MHB Solve Simultaneous Equations: No/1/Inf Solns?

[Guest2]

$x+2y-z=2 \\
x-y+z =5 \\
3x+3y-z=\mu$

The question is for what value of the parameter has the equation (a) no solutions, (b) one solution, and (c) infinitely many solutions.

The trouble when I solve this system using guassian elimination I get $

(x, y, z) = ( -19-\frac{1}{2}\mu, 7, -7-\frac{1}{2}\mu)$

 

[Prove It]

$x+2y-z=2 \\
x-y+z =5 \\
3x+3y-z=\mu$

The question is for what value of the parameter has the equation (a) no solutions, (b) one solution, and (c) infinitely many solutions.

The trouble when I solve this system using guassian elimination I get $

(x, y, z) = ( -19-\frac{1}{2}\mu, 7, -7-\frac{1}{2}\mu)$

Write the system in matrix form as

$\displaystyle \begin{align*} \left[ \begin{matrix} 1 & \phantom{-}2 & -1 \\ 1 & -1 & \phantom{-}1 \\ 3 & \phantom{-}3 & -1 \end{matrix} \right] \left[ \begin{matrix} x \\ y \\ z \end{matrix} \right] = \left[ \begin{matrix} 2 \\ 5 \\ \mu \end{matrix} \right] \end{align*}$

The system will have unique solution if $\displaystyle \begin{align*} \left| \begin{matrix} 1 & \phantom{-}2 & -1 \\ 1 & -1 & \phantom{-}1 \\ 3 & \phantom{-}3 & -1 \end{matrix} \right| \neq 0 \end{align*}$ and either no solution or infinite solutions if $\displaystyle \begin{align*} \left| \begin{matrix} 1 & \phantom{-}2 & -1 \\ 1 & -1 & \phantom{-}1 \\ 3 & \phantom{-}3 & -1 \end{matrix}\right| = 0 \end{align*}$.

 

[Guest2]

But those determinants won't give me a condition on $\mu$.

Is there a way to read this off from the reduced row echelon form?

 

[topsquark]

But those determinants won't give me a condition on $\mu$.

Is there a way to read this off from the reduced row echelon form?

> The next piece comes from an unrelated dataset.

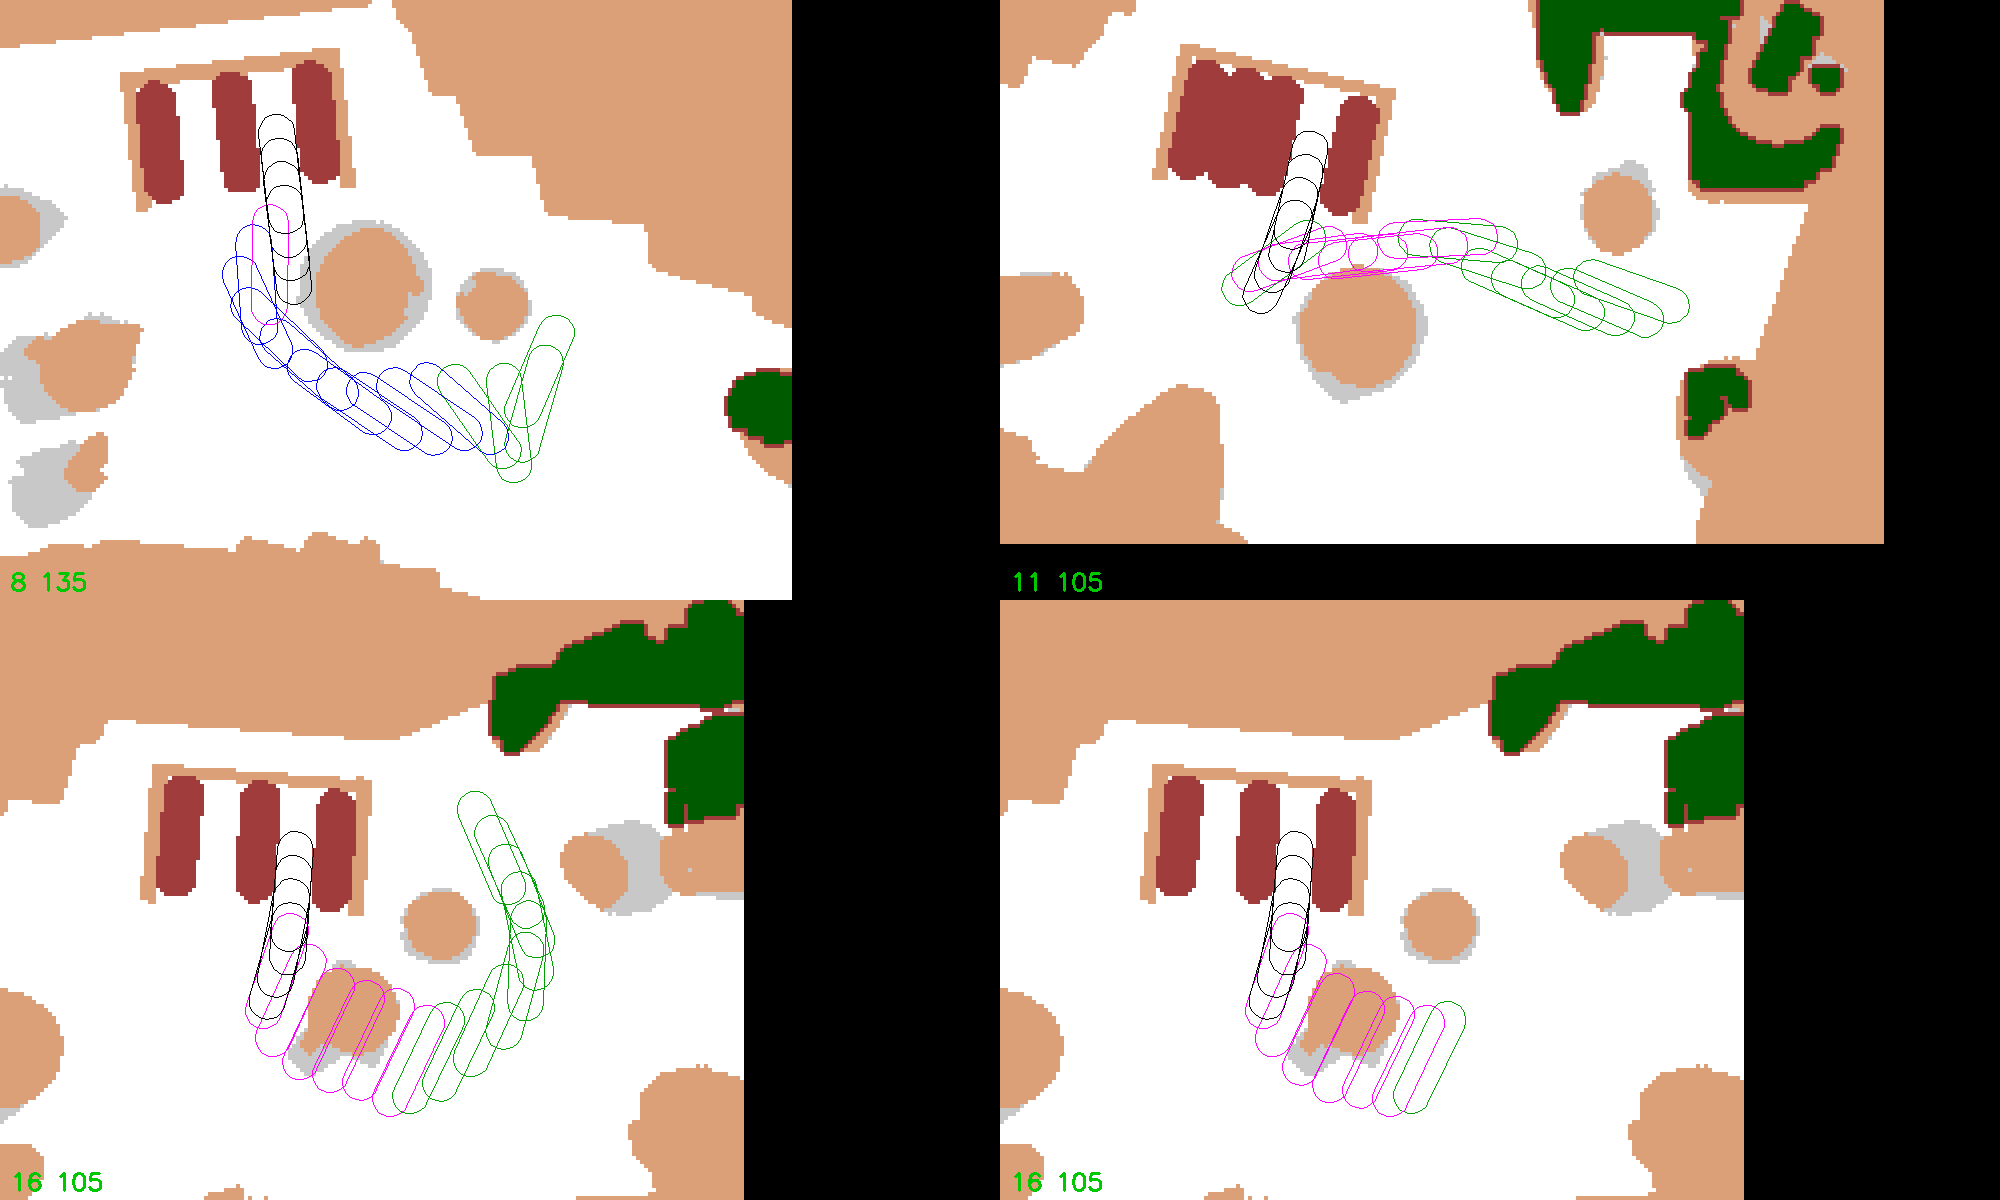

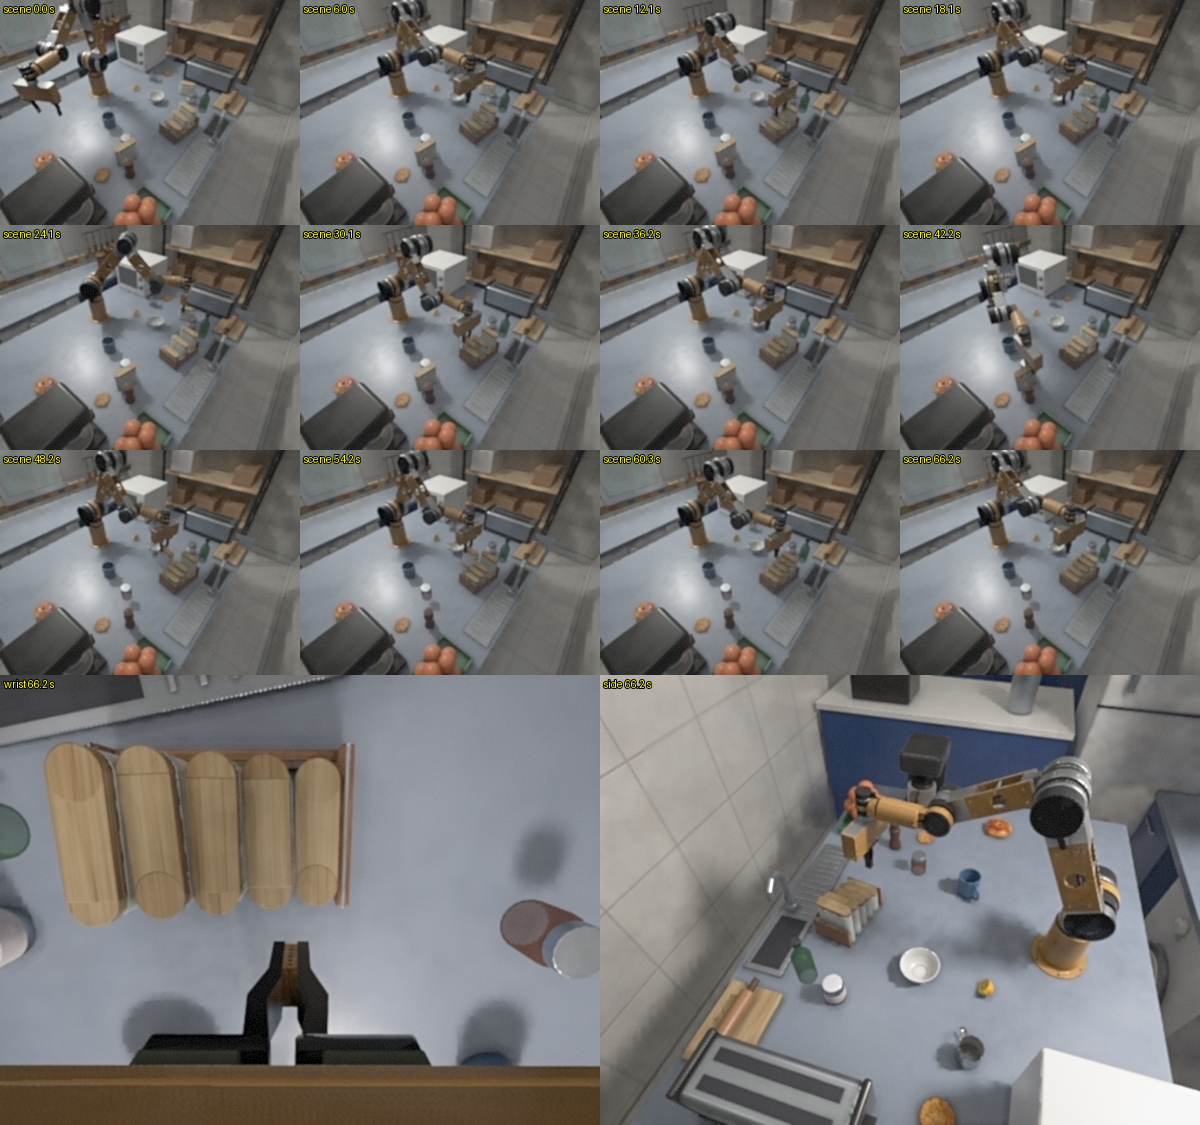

As the question is stated there is no condition on [math]\mu[/math].

-Dan

 

[Guest2]

As the question is stated there is no condition on [math]\mu[/math].

-Dan

I found that $\mu = 9$ - and wolfram says that's the only value for which the system has solution.

 

[topsquark]

I found that $\mu = 9$ - and wolfram says that's the only value for which the system has solution.

(Doh) That just shows that thinking the problem backward (as I did) is no substitute for thinking of it by simply solving the problem.

My apologies and thanks for the catch.

-Dan

 

[Guest2]

I reduced the matrix to row reduced echelon form

$A =\begin{pmatrix} 1& 0& 1/3& 0\\ 0 &1 &-2/3 &0\\ 0& 0& 0& 1\end{pmatrix}$

 

[Guest2]

If I compute the determinant I get det(A) = 0.

Could someone please explain what the answer to the problem is.